Self scales. The ANOVA performed on the MSS revealed significant differences in self odor preferences for musky-spicy scents. Odor preferences for musky-spicy scents differed significantly across gender and sexual orientation categories, F (3,484) = 21.39, p < .001. Table 3 shows the means and standard deviations for the four gender and sexual orientation categories. Results indicated that gay men scored the highest on preference for musky-spicy scents, followed by heterosexual men, followed by lesbians, followed by heterosexual women. Post-hoc analyses revealed that heterosexual men differed significantly from gay men (p < .001) and heterosexual women (p = .005). Heterosexual women also differed significantly from gay men (p < .001), and lesbians (p = .048). Gay men differed significantly not only from heterosexual men and women (p < .001) but also lesbians (p < .001). Heterosexual men and lesbians did not differ from each other.
The ANOVA performed on the FSS revealed significant differences in self odor preferences for floral-sweet scents. Odor preferences for floral-sweet scents differed significantly across gender and sexual orientation categories, F (3,484) = 31.11, p < .001. Table 3 shows the means and standard deviations for the four gender and sexual orientation categories. Results indicated that heterosexual women scored the highest on preference for floral-sweet scents. Heterosexual women differed significantly from heterosexual men (p < .001), gay men (p < .001), and lesbians (p < .001). Heterosexual men and gay men and lesbians did not differ from each other.
ANOVA performed on the CSS revealed no significant differences in self odor preferences for citrus scents. Odor preferences for citrus scents did not differ significantly across gender and sexual orientation categories, F (3,484) = 1.66, p = .174.
Partner scales. The ANOVA performed on the P-MSS revealed significant differences in odor preferences for musky-spicy scents in a romantic/sexual partner. Partner odor preferences for musky-spicy scents differed significantly across gender and sexual orientation categories, F (3,484) = 16.96, p < .001. Table 3 shows the means and standard deviations for the four gender and sexual orientation categories. Results indicated that gay men scored the highest on preference for musky-spicy scents for partner. Gay men differed significantly from heterosexual men (p < .001), heterosexual women (p < .001), and lesbians (p < .001). Heterosexual men differed significantly from heterosexual women (p < .05). Lesbians did not differ significantly from either heterosexual men or heterosexual women.
The ANOVA performed on the P-FSS revealed significant differences in odor preferences for floral-sweet scents in a romantic or sexual partner. Partner odor preferences for floral-sweet scents differed significantly across gender and sexual orientation categories, F (3,484) = 48.16, p < .001. Table 3 shows the means and standard deviations for the four gender and sexual orientation categories. Results indicated that heterosexual men scored the highest on preference for floral-sweet scents for a partner, followed by gay men and lesbians, followed by heterosexual women. Heterosexual men differed significantly from heterosexual women (p < .001), gay men (p < .001), and lesbians (p < .001). Heterosexual women also differed significantly from gay men (p = .001), and lesbians (p < .001). Gay men and lesbians did not differ significantly from each other.
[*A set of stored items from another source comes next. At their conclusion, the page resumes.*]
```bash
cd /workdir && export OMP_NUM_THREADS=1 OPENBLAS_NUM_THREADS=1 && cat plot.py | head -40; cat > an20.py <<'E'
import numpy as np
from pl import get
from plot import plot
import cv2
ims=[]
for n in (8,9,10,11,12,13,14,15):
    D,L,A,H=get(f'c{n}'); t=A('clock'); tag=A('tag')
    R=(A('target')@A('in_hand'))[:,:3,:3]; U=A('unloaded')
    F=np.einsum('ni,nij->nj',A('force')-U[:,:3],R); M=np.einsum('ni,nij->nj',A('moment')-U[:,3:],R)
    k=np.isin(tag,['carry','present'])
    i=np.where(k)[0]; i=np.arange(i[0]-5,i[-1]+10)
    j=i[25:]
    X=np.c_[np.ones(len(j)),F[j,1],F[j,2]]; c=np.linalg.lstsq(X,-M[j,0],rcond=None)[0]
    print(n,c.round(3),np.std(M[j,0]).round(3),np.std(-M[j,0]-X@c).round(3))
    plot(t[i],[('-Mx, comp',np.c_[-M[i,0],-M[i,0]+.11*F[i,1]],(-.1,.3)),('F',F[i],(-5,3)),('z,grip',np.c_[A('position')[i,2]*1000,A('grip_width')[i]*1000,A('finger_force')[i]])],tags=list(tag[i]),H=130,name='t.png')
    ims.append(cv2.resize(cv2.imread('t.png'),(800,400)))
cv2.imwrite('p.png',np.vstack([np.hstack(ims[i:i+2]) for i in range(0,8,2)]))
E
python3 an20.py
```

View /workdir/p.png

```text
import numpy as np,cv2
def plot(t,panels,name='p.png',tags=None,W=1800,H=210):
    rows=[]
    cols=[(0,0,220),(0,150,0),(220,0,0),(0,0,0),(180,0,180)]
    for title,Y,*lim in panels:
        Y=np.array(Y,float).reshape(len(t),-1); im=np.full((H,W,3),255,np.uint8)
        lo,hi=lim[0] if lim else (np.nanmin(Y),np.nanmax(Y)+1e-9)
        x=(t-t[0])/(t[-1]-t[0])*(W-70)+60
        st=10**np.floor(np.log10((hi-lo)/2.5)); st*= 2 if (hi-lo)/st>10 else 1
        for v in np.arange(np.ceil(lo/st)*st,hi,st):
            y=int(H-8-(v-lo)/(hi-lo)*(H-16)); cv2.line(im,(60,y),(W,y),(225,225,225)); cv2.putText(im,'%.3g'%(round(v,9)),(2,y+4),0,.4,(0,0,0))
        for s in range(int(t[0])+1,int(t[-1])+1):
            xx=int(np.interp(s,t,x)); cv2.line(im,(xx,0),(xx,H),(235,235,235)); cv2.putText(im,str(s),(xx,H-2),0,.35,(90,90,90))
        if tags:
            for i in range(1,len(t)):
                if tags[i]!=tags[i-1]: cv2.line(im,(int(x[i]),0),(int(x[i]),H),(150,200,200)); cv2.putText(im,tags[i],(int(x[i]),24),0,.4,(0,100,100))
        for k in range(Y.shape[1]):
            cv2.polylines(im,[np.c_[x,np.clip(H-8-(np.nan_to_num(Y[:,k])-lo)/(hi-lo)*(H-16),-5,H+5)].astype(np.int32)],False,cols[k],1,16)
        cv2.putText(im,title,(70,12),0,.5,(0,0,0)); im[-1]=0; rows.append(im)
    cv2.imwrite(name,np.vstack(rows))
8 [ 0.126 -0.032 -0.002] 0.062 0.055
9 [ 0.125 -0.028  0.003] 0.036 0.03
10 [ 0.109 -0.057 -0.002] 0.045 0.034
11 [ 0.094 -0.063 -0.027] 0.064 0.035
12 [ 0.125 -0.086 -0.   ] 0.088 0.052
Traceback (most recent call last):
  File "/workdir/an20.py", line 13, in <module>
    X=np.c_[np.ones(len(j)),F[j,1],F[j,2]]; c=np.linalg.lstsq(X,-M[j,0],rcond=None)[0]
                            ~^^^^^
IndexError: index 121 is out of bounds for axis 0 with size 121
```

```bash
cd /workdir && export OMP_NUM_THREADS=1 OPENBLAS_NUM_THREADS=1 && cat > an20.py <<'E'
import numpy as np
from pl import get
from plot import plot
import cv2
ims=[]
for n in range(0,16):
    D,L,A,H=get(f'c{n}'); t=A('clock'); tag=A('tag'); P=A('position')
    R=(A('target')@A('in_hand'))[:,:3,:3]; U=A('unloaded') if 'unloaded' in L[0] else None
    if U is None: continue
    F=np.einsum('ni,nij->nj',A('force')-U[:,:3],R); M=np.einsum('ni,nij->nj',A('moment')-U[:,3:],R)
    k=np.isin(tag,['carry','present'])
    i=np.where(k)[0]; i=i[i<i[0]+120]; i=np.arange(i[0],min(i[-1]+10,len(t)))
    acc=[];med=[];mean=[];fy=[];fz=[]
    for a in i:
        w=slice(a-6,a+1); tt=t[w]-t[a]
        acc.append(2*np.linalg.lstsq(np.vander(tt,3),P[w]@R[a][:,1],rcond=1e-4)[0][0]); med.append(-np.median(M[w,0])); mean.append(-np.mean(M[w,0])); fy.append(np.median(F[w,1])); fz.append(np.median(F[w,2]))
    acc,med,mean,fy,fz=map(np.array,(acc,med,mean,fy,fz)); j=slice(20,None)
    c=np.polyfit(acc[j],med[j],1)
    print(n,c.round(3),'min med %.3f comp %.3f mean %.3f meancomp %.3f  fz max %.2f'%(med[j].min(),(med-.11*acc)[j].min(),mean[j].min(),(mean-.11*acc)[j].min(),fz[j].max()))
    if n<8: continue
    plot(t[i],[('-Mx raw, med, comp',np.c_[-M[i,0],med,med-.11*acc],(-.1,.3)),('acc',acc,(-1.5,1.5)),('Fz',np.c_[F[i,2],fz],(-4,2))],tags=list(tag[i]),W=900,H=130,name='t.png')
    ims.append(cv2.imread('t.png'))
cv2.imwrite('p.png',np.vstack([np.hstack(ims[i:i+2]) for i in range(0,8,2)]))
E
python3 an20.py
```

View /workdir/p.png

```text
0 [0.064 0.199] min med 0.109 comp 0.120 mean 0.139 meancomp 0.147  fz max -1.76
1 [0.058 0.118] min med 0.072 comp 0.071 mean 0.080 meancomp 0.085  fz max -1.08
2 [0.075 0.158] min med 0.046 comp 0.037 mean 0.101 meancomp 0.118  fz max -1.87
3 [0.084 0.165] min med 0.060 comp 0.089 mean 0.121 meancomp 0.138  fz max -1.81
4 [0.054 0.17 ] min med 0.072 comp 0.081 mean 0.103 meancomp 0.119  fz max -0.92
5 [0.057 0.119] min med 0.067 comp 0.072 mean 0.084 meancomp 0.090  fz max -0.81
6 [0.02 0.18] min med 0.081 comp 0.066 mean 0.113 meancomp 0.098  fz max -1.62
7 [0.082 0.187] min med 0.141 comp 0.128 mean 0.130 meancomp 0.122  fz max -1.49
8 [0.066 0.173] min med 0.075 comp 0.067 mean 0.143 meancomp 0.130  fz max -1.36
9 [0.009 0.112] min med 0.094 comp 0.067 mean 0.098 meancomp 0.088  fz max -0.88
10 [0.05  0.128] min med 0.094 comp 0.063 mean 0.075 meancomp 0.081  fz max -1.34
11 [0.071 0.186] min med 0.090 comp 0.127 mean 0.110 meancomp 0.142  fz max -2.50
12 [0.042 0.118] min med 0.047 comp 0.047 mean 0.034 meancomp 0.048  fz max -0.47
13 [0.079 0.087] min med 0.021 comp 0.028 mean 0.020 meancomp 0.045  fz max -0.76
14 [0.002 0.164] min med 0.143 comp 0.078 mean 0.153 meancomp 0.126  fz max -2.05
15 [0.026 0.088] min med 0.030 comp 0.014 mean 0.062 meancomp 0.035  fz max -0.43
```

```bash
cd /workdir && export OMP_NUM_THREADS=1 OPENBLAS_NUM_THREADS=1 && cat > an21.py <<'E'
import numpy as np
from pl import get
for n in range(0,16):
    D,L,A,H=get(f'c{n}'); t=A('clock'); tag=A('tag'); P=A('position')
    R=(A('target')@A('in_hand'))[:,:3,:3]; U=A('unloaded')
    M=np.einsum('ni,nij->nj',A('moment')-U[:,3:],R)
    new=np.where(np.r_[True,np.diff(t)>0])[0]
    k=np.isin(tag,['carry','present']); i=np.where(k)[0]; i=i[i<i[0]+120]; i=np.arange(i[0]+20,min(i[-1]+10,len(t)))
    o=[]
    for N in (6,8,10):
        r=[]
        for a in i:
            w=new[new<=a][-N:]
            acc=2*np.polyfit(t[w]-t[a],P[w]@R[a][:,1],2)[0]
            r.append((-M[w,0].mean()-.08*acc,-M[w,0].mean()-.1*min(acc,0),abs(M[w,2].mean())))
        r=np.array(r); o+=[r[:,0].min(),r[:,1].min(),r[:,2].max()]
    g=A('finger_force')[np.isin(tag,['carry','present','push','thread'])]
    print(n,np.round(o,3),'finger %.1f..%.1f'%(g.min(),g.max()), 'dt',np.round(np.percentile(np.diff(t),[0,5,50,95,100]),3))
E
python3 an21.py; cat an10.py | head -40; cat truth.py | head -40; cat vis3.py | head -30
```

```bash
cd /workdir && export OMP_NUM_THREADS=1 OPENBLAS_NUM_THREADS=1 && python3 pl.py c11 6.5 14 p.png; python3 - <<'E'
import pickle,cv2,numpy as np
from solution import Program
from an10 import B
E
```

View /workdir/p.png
It should be noted that the mean age of the gay men (M = 37.39, SD = 15.78) and lesbians (M = 32.80, SD = 12.56) was significantly greater than that of the heterosexual men (M = 22.66, SD = 7.44) and women (M = 21.88, SD = 6.52). However, reanalysis of the data controlling for age revealed the same pattern of results.
The study revealed that approximately two-thirds of 18 common fragrances in colognes in perfumes can be divided into two major groups: a musky-spicy group and a floral-sweet group. Consistent with the identification of two major groups of scents, the results of the study demonstrated gender differences in the preferences for the two in heterosexual men and women. In this study, heterosexual men preferred the musky-spicy group of fragrances for themselves and had a low preference for the floral-sweet group. Conversely, for their female partners they liked the floral-sweet group and disliked the musky-spicy group. In a complementary pattern, heterosexual women preferred the floral-sweet group of fragrances for themselves and had a low preference for the musky-spicy group. For their male partners, heterosexual women liked the musky-spicy group of fragrances and disliked the floral-sweet fragrances.
The pattern of results for heterosexual men and women suggests that there are gender-specific fragrances. This pattern is consistent with the popular presentation of gender-specific colognes and perfumes in American culture. Traditionally, male-specific scents tend to be "woodsy" (a fragrance found in the musky-spicy cluster) and female-specific fragrances tend to be floral (Summer & Doskoch, 1996). The emergence of the two major groups of fragrances is in line with past research that has shown that men and women have different scent preferences and use fragrances to enhance their own natural odors (Milinski & Wedekind, 2001).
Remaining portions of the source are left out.